I am in receipt of James Klosty’s handsome new coffee-table volume John Cage Was, a book of photographs of John Cage, many of them rare and unseen before, all of them telling. For the margins Klosty asked a lot of people connected with Cage to write descriptions of him of a hundred words or less, using the words “John Cage was….” For those who are unlikely to shell out for the book, here’s what I wrote:
John Cage was the figure who, for thousands of musicians, opened the door to the world beyond rationality. By introducing us to the I Ching, and showing us how to use it both artistically and practically, he made it seem safe and creative and irresistible to explore not only Eastern thought and Buddhism, but astrology, Tarot, Jungian theory, and any discipline based in an ineffable synchronicity. He freed us to not understand what we were doing, and making art has been more interesting ever since.

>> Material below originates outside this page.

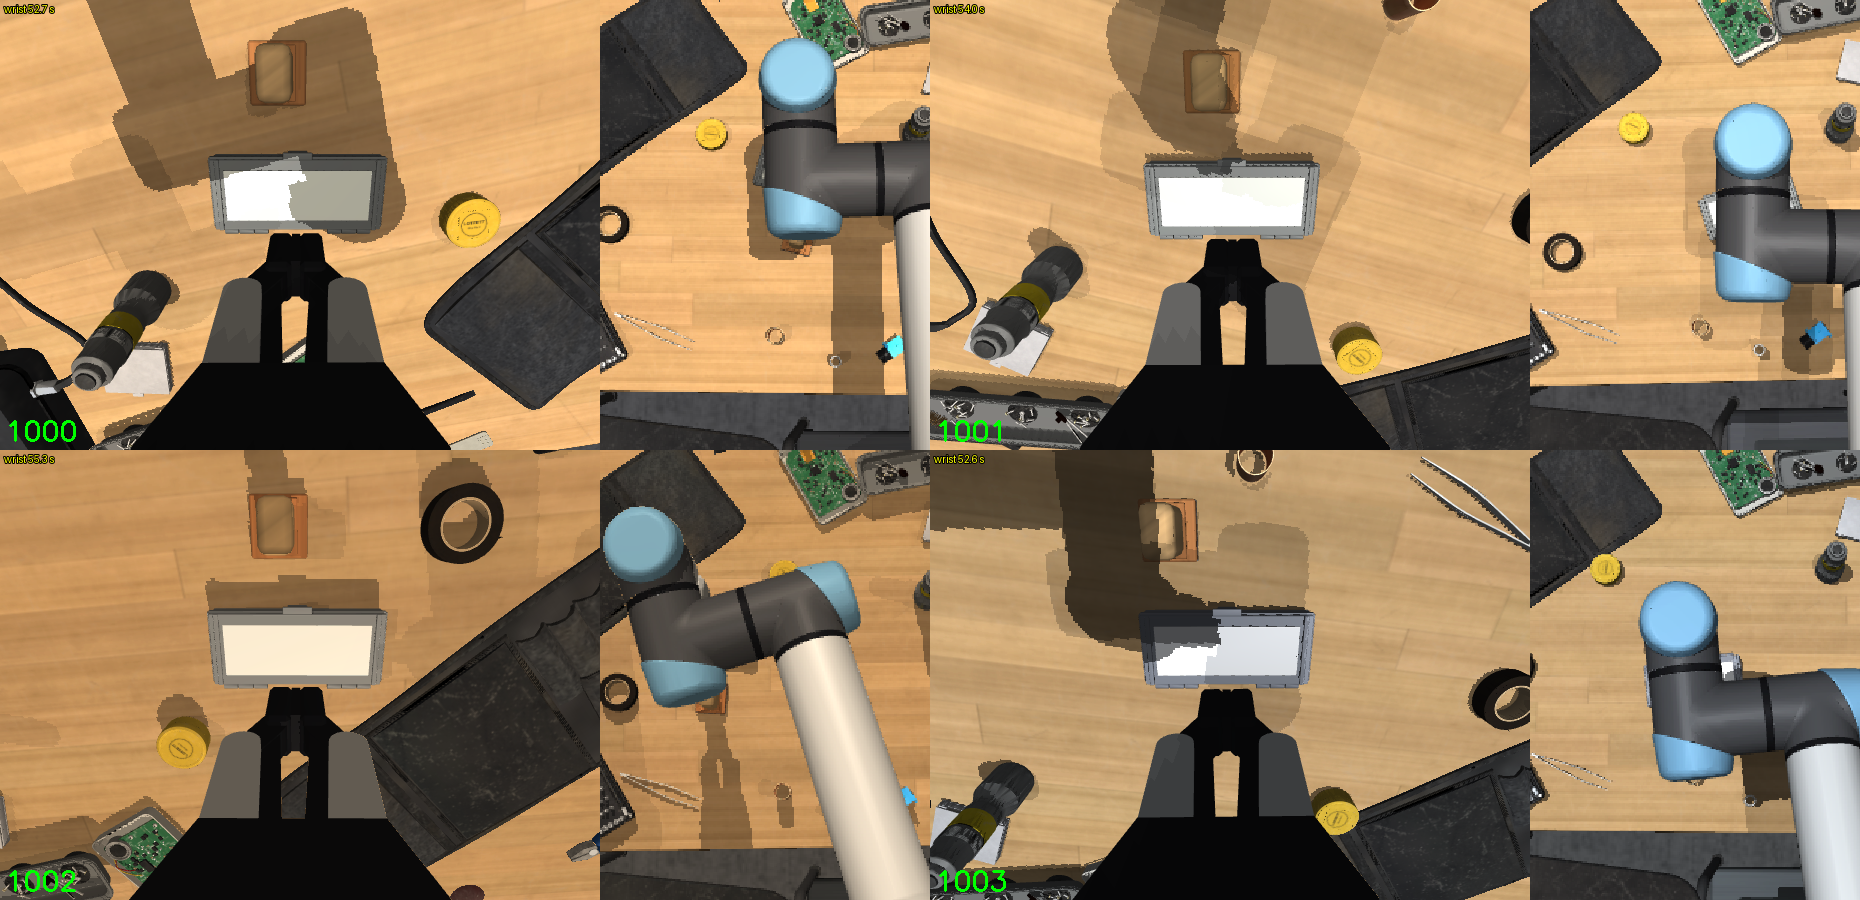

In college I did indeed spend years consulting the I Ching, though I found it rather opaque, and never settled into it well; it seemed to be forever telling me that “it furthers one to cross the great water.” In retrospect, I guess it was directing me to expatriate to Europe posthaste, and I wish I’d complied. Tarot cards (which Cage used in composing 4’33”, though no one knows how) I found attractive, and still do, but wasn’t intuitive enough to interpret them with any subtlety. Astrology was the synchronicity system that clicked with my mathematical brain. I once consulted with Cage’s astrologer, Julie Winter, and many of the books I read on astrology early on were by another composer whose music I am devoted to, Dane Rudhyar. The new-agey/occult side of Cage’s influence gets whitewashed from his public persona, but for some of us it was explicit.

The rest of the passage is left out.